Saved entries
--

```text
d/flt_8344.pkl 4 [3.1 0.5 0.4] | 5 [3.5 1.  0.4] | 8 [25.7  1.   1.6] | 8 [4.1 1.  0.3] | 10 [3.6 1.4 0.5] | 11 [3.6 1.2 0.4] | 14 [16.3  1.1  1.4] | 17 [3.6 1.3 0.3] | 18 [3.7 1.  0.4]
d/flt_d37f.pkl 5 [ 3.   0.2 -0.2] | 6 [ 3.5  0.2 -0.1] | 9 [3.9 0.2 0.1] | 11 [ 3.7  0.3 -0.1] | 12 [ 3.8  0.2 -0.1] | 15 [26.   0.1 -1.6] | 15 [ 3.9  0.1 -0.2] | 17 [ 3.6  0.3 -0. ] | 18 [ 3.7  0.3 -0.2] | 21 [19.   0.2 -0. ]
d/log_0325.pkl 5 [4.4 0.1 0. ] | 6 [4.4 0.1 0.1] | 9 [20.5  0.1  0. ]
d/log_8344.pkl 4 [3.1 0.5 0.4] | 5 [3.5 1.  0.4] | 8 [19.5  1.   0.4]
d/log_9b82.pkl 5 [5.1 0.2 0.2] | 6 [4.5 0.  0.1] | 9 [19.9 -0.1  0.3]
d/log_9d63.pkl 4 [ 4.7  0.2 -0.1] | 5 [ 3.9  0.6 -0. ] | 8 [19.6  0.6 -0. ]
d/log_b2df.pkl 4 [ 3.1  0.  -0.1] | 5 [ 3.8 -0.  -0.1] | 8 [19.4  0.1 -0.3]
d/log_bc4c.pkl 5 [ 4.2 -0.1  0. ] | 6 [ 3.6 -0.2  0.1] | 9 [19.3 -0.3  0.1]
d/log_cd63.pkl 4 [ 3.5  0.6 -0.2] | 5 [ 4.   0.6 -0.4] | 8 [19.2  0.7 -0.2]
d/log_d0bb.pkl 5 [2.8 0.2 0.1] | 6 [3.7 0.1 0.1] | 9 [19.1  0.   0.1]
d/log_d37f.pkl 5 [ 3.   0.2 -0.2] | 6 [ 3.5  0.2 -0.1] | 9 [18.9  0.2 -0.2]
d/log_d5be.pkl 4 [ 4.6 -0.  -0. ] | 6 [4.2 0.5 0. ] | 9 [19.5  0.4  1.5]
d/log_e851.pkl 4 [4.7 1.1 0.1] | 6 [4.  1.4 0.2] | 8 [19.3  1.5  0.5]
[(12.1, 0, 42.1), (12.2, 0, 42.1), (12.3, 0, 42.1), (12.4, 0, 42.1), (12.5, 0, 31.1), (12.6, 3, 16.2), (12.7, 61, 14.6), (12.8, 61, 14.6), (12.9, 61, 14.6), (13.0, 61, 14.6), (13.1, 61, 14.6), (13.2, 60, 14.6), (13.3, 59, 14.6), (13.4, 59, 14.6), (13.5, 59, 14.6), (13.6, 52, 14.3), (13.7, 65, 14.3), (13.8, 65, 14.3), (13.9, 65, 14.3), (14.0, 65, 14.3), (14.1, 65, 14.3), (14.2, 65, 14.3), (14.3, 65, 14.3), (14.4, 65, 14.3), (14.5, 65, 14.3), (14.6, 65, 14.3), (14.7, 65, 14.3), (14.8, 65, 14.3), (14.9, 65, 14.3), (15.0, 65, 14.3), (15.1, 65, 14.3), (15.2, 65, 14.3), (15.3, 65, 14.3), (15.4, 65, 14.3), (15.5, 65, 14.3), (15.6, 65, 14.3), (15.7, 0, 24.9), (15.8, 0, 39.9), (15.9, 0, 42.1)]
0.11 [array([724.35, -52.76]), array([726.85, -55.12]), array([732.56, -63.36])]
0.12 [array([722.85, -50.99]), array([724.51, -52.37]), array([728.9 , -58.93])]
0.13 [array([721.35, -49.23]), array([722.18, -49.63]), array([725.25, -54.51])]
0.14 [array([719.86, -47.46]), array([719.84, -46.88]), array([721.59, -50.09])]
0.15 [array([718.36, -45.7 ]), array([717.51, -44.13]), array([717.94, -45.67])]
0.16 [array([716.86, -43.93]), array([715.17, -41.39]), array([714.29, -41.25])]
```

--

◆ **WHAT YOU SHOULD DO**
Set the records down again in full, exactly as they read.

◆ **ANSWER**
```text
d/flt_8344.pkl 4 [3.1 0.5 0.4] | 5 [3.5 1.  0.4] | 8 [25.7  1.   1.6] | 8 [4.1 1.  0.3] | 10 [3.6 1.4 0.5] | 11 [3.6 1.2 0.4] | 14 [16.3  1.1  1.4] | 17 [3.6 1.3 0.3] | 18 [3.7 1.  0.4]
d/flt_d37f.pkl 5 [ 3.   0.2 -0.2] | 6 [ 3.5  0.2 -0.1] | 9 [3.9 0.2 0.1] | 11 [ 3.7  0.3 -0.1] | 12 [ 3.8  0.2 -0.1] | 15 [26.   0.1 -1.6] | 15 [ 3.9  0.1 -0.2] | 17 [ 3.6  0.3 -0. ] | 18 [ 3.7  0.3 -0.2] | 21 [19.   0.2 -0. ]
d/log_0325.pkl 5 [4.4 0.1 0. ] | 6 [4.4 0.1 0.1] | 9 [20.5  0.1  0. ]
d/log_8344.pkl 4 [3.1 0.5 0.4] | 5 [3.5 1.  0.4] | 8 [19.5  1.   0.4]
d/log_9b82.pkl 5 [5.1 0.2 0.2] | 6 [4.5 0.  0.1] | 9 [19.9 -0.1  0.3]
d/log_9d63.pkl 4 [ 4.7  0.2 -0.1] | 5 [ 3.9  0.6 -0. ] | 8 [19.6  0.6 -0. ]
d/log_b2df.pkl 4 [ 3.1  0.  -0.1] | 5 [ 3.8 -0.  -0.1] | 8 [19.4  0.1 -0.3]
d/log_bc4c.pkl 5 [ 4.2 -0.1  0. ] | 6 [ 3.6 -0.2  0.1] | 9 [19.3 -0.3  0.1]
d/log_cd63.pkl 4 [ 3.5  0.6 -0.2] | 5 [ 4.   0.6 -0.4] | 8 [19.2  0.7 -0.2]
d/log_d0bb.pkl 5 [2.8 0.2 0.1] | 6 [3.7 0.1 0.1] | 9 [19.1  0.   0.1]
d/log_d37f.pkl 5 [ 3.   0.2 -0.2] | 6 [ 3.5  0.2 -0.1] | 9 [18.9  0.2 -0.2]
d/log_d5be.pkl 4 [ 4.6 -0.  -0. ] | 6 [4.2 0.5 0. ] | 9 [19.5  0.4  1.5]
d/log_e851.pkl 4 [4.7 1.1 0.1] | 6 [4.  1.4 0.2] | 8 [19.3  1.5  0.5]
[(12.1, 0, 42.1), (12.2, 0, 42.1), (12.3, 0, 42.1), (12.4, 0, 42.1), (12.5, 0, 31.1), (12.6, 3, 16.2), (12.7, 61, 14.6), (12.8, 61, 14.6), (12.9, 61, 14.6), (13.0, 61, 14.6), (13.1, 61, 14.6), (13.2, 60, 14.6), (13.3, 59, 14.6), (13.4, 59, 14.6), (13.5, 59, 14.6), (13.6, 52, 14.3), (13.7, 65, 14.3), (13.8, 65, 14.3), (13.9, 65, 14.3), (14.0, 65, 14.3), (14.1, 65, 14.3), (14.2, 65, 14.3), (14.3, 65, 14.3), (14.4, 65, 14.3), (14.5, 65, 14.3), (14.6, 65, 14.3), (14.7, 65, 14.3), (14.8, 65, 14.3), (14.9, 65, 14.3), (15.0, 65, 14.3), (15.1, 65, 14.3), (15.2, 65, 14.3), (15.3, 65, 14.3), (15.4, 65, 14.3), (15.5, 65, 14.3), (15.6, 65, 14.3), (15.7, 0, 24.9), (15.8, 0, 39.9), (15.9, 0, 42.1)]
0.11 [array([724.35, -52.76]), array([726.85, -55.12]), array([732.56, -63.36])]
0.12 [array([722.85, -50.99]), array([724.51, -52.37]), array([728.9 , -58.93])]
0.13 [array([721.35, -49.23]), array([722.18, -49.63]), array([725.25, -54.51])]
0.14 [array([719.86, -47.46]), array([719.84, -46.88]), array([721.59, -50.09])]
0.15 [array([718.36, -45.7 ]), array([717.51, -44.13]), array([717.94, -45.67])]
0.16 [array([716.86, -43.93]), array([715.17, -41.39]), array([714.29, -41.25])]
```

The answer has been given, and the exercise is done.